Tutto questo non significa che il problema sia scomparso, ovviamente, ma solo che per me è scomparso perché mi trovo in una situazione diversa nella mia carriera. Ovviamente non dovrebbe essere così, tutti dovrebbero essere trattati con la stessa dignità, lo stesso rispetto e la stessa attenzione sui set cinematografici, soprattutto se si è giovani. So che mi sento sempre protettivo quando sul set ci sono dei ragazzi, mi interrogo sulla loro esperienza e voglio che non si sentano sfruttati.

Pensi che le nuove generazioni siano più istruite sulla conoscenza dei loro diritti e dei loro limiti, e che siano in grado di far valere il loro potere? Penso a Melanie Lynskey che descrive il set di Yellowjackets, dove arrivava pronta a essere molto protettiva nei confronti degli attori più giovani e loro non avevano bisogno della sua protezione…

Sembra che le persone imparino a conoscere questo aspetto in età più giovane, ma non si può mai sapere cosa sta succedendo a qualcuno. Sono sicuro che quando stavo girando Hard Candy a 17 anni sembravo relativamente sicuro di me e in grado di controllare la situazione, e che agli altri sembrasse che avessi avuto una buona esperienza. È così insidioso che non si può mai sapere.

Quale pensi sia stato il punto di svolta per te, in cui sei riuscito a sentirti più padrone e autonomo sul set?

Beh, ho avuto molte situazioni terribili. Certo, si trattava di comportamenti che non credo sarebbero permessi oggi. Ho avuto esperienze con persone tossiche e violente, che facevano cose proprio alla luce del sole, sotto gli occhi di tutti. E poi dici qualcosa al riguardo e finisci per essere tu a essere rimproverato. Forse è una cosa che mi viene in mente perché ne ho scritto, ma credo che il periodo in cui ho girato Flatliners (2017) sia stato probabilmente l’ultimo in cui ho pensato: “Assolutamente no”.

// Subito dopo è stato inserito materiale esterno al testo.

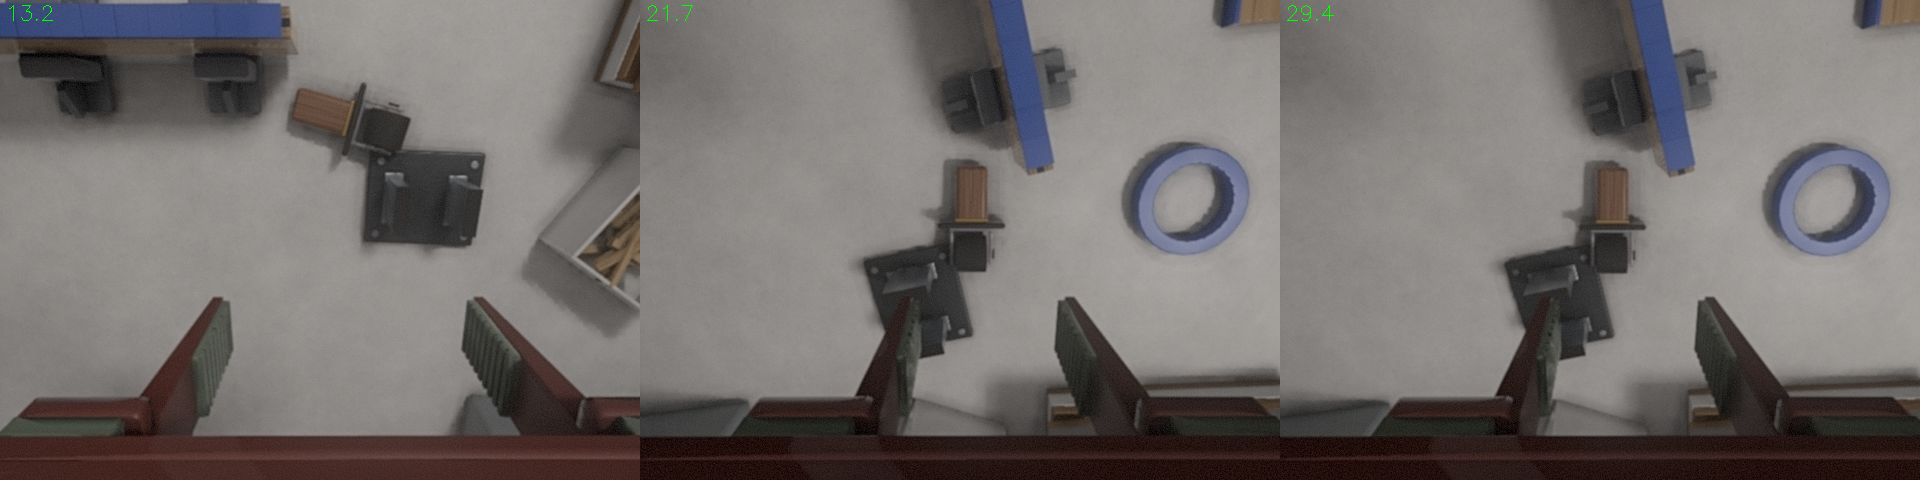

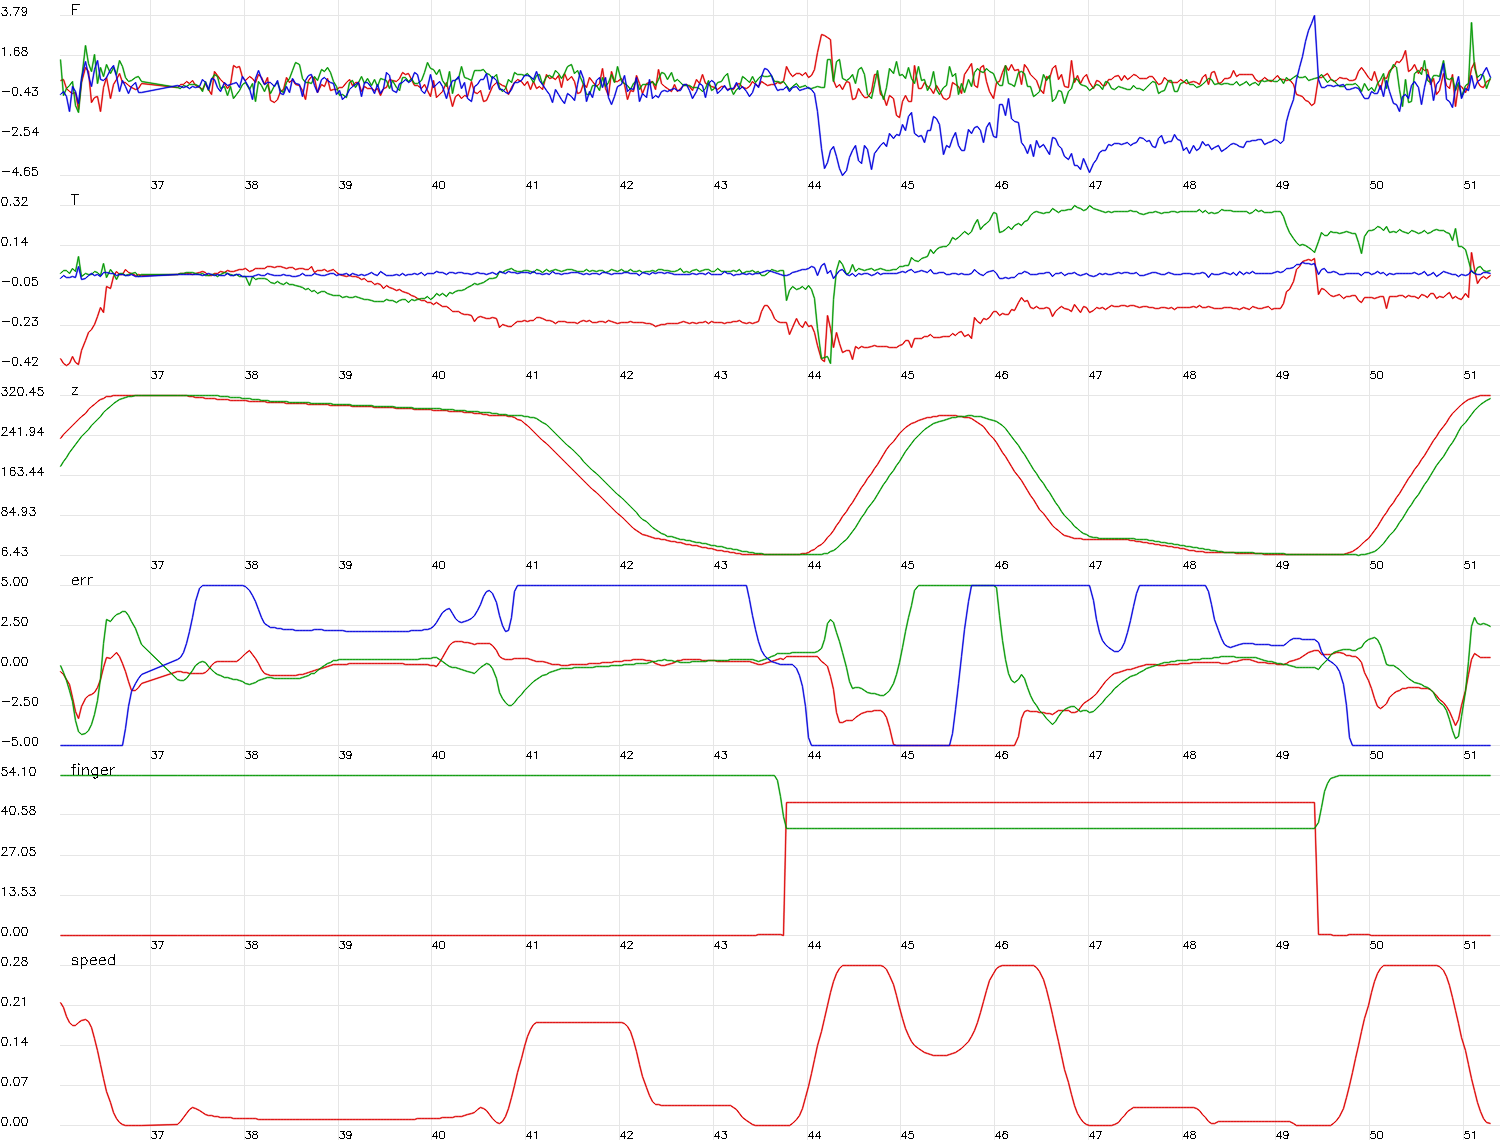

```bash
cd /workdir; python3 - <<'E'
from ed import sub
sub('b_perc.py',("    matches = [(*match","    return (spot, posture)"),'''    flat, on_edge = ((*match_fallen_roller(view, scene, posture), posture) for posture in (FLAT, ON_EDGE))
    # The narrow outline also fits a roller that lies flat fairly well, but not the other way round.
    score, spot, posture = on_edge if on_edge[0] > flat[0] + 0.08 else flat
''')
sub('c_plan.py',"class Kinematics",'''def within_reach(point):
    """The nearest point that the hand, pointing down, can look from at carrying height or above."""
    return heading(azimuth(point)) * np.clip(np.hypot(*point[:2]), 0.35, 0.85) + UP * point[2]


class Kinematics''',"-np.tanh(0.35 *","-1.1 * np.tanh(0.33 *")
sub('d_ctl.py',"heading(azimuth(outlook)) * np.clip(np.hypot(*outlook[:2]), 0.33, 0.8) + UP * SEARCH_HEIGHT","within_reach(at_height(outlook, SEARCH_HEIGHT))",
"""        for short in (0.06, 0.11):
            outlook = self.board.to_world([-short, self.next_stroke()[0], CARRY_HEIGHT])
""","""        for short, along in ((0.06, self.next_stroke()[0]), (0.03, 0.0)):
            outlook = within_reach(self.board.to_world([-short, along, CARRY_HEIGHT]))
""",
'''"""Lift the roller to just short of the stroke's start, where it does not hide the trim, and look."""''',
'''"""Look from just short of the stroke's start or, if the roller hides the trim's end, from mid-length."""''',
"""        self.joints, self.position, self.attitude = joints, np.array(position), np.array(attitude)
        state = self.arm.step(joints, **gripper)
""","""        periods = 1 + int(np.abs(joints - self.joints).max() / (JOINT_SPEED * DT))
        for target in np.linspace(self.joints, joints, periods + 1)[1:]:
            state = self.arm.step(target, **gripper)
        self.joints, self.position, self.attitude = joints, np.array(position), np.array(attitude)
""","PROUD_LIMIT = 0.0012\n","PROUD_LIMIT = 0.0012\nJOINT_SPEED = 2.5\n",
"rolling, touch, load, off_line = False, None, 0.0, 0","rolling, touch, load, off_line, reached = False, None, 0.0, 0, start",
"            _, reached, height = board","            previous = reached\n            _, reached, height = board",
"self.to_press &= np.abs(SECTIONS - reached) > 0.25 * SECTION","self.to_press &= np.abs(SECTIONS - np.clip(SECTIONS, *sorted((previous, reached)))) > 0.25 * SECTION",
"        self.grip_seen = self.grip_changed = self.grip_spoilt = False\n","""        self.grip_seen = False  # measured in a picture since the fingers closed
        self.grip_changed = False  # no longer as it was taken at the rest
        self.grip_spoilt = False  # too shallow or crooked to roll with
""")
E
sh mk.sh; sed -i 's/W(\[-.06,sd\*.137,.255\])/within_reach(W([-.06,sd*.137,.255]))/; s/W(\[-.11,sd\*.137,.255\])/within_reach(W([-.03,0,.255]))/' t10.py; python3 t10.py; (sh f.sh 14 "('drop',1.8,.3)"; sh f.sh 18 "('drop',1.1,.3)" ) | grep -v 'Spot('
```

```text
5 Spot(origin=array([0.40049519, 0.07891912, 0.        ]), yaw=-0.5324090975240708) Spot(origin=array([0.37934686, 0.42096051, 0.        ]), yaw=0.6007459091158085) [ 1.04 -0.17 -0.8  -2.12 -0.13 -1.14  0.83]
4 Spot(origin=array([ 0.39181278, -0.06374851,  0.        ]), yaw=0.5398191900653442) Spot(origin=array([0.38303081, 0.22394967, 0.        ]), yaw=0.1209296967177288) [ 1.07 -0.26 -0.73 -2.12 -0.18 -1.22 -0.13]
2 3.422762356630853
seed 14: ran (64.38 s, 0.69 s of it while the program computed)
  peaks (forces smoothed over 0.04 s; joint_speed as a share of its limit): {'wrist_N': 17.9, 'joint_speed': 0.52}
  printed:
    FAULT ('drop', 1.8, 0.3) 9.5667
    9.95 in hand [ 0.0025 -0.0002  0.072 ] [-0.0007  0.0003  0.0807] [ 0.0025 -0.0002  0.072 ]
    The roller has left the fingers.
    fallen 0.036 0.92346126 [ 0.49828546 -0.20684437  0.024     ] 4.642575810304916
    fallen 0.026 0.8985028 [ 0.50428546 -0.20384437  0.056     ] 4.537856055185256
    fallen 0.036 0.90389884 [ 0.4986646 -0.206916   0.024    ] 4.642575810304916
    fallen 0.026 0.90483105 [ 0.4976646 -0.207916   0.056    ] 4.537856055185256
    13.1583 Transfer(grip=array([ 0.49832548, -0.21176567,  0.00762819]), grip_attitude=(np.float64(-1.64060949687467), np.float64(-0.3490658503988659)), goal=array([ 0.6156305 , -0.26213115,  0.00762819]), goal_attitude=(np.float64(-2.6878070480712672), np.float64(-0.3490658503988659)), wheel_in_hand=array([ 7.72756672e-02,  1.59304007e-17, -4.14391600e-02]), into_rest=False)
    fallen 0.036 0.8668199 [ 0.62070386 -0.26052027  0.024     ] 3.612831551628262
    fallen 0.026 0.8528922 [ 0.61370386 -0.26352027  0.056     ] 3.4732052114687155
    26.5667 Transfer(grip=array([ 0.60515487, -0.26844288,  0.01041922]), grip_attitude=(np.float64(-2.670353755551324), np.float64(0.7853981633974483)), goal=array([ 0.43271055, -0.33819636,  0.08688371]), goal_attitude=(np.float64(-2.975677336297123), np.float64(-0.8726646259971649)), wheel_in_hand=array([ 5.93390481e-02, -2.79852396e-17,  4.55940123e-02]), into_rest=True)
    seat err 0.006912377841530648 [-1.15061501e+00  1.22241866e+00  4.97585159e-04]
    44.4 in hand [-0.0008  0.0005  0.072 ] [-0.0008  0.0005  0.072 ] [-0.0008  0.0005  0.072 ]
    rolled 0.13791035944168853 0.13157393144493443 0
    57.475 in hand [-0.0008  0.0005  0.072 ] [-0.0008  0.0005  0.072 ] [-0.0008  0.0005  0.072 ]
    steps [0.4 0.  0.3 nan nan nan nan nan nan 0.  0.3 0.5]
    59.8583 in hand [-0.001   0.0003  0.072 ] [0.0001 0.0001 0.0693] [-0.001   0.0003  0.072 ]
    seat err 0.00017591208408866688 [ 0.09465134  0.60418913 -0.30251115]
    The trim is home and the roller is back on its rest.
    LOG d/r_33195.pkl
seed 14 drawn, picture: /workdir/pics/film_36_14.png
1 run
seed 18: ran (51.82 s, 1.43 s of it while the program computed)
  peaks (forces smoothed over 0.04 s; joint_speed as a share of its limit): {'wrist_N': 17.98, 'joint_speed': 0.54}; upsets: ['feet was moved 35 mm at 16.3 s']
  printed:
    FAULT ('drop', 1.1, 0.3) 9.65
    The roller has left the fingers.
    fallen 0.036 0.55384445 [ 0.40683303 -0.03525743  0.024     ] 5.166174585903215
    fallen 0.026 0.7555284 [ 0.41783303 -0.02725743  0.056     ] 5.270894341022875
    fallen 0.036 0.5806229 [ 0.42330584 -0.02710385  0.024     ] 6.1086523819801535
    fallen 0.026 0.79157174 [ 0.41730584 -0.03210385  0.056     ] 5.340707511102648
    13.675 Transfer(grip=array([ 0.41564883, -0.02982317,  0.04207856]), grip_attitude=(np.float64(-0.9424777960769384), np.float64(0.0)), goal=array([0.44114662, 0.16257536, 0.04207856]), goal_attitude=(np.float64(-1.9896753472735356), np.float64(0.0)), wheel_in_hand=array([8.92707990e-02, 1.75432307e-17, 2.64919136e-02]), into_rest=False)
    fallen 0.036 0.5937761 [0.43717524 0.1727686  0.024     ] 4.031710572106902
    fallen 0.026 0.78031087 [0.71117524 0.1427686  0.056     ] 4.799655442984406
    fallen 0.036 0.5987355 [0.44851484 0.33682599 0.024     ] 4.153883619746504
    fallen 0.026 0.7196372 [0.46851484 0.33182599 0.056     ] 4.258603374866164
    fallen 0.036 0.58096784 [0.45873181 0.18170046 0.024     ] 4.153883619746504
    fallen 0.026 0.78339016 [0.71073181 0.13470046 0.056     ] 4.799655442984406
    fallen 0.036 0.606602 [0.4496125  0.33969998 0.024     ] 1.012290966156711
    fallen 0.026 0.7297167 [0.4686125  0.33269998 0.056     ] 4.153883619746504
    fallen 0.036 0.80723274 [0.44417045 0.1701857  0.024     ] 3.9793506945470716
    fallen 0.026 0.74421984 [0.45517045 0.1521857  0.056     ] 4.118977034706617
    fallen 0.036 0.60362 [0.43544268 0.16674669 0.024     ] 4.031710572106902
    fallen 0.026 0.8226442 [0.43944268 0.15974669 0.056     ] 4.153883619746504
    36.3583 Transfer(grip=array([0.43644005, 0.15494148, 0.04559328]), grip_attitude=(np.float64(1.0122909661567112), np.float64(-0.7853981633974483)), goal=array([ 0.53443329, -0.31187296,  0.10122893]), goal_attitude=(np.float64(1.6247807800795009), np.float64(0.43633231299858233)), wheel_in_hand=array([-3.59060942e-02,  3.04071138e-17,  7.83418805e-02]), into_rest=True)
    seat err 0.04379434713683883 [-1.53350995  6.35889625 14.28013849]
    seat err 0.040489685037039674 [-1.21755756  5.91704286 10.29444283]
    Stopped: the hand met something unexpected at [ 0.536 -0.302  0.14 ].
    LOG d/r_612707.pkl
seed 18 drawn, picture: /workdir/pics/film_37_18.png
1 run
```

“Questa è solo la mia storia”

In che modo l’attuale ondata di leggi anti-trans cambia la posta in gioco per la pubblicazione di questo libro?

È un tempismo interessante. Le nostre vite e i nostri corpi sono sempre stati politicizzati, ma siamo in un periodo molto più spaventoso. È importante per me dire che questa è solo la mia storia. Non rappresento la maggior parte dell’esperienza trans – ho privilegi, risorse e accesso all’assistenza sanitaria. E anche con questo, quello che ho passato non è affatto facile.

Il tuo cane, Mo, è al centro dell’attenzione per alcuni capitoli: parteciperà al tour del tuo libro?

Verrà durante il tour in Nord America, perché credo che alla fine di alcuni di questi giorni avrò bisogno di coccolarlo. È una palla d’amore e io sono la persona più fortunata. Non so cosa farei senza di lui.